Washington believes the solution is to provide tax incentives to hire people and pressure banks to loan them money. But businesses don’t hire due to tax incentives or bank loans. They hire in response to an increase in sales.
Businesses aren’t interested in expanding now. “Six percent characterized the current period as a good time to expand facilities” and “Overall, 90 percent of the owners reported all their credit needs met (or they did not want to borrow).”
Here’s the bottom line: “Owners do not trust the economic policies in place or proposed, and they are distressed by global and national developments that make the future more uncertain.”
Government cannot help businesses until we get people in government who understand business. Not one person in Obama’s white house has ever worked in the private sector.
Comment posted July 14, 2010 @ 10:25 am
>> Government cannot help businesses until we get people in government who understand business. Not one person in Obama’s white house has ever worked in the private sector.
What hysterical nonsense!
A quick check at http://www.whitehouse.gov/administration/staff reveals that many on the White House Staff have impressive backgrounds including stints in the private sector, for instance.
Need I mention the ongoing Republican obstructionism in lieu of actual dialogue with those across the aisle?
It always takes two to tango. Both Democrats and Republicans. Both government and business. Both producers and consumers.
Comment posted July 14, 2010 @ 3:34 pm
“Government cannot help businesses until we get people in government who understand business.”
What a dumb thing to say.
Because what conservatives mean by that worked out so wonderfully for the country under the last administration, as if all that money in tax cuts, de-regulation and unenforced regulations generated an economic boom.
Comment posted July 14, 2010 @ 4:21 pm
There’s also that troublesome government-industry revolving door, too; we all know too well how business tends to look out for itself rather than also doing what is right by everyone and the environment, too.
Comment posted July 14, 2010 @ 8:33 pm
Obviously, you people all work for the government. That’s the only thing that could possibly explain your total ignorance of the real world.
Comment posted July 14, 2010 @ 10:16 pm
Show us how many jobs were created at what price each under the bush tax cuts, genius.
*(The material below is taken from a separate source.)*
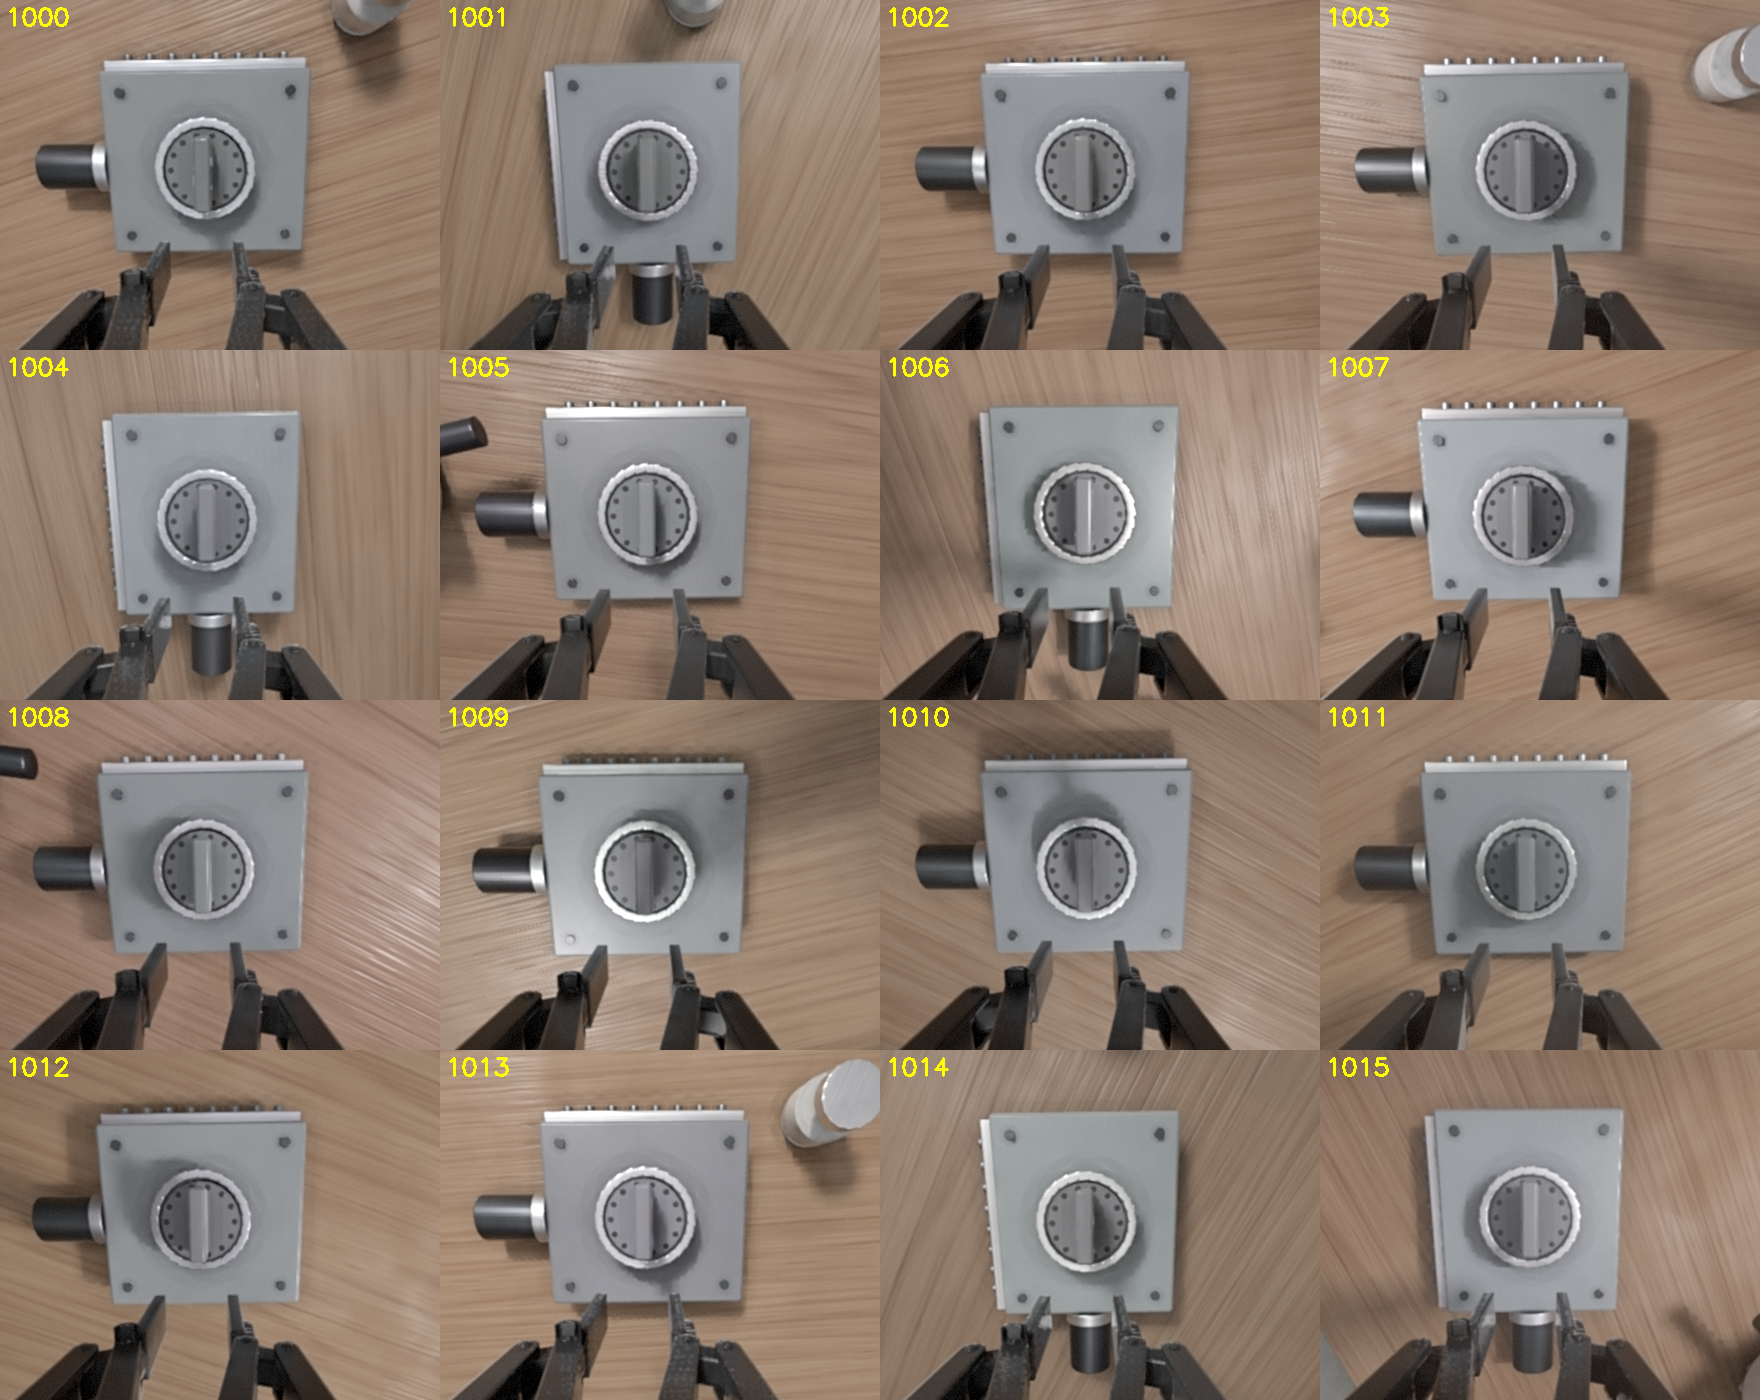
Show us how you can honestly say “Not one person in Obama’s white house has ever worked in the private sector.”
Show us how ignorant we are.
Comment posted July 15, 2010 @ 8:59 am
“Show us how ignorant we are.”
I’ve done that countless times, but I get your point.
It’s not that Bush tax cuts can be tied to jobs created, although they probably can, it’s that raising taxes now, taking disposable income out of people’s hands, in the middle of a recession when the government is trying to encourage spending to help create jobs, is stupid and counterproductive.
Letting the Bush tax cuts expire will be the same as raising taxes, “genius.”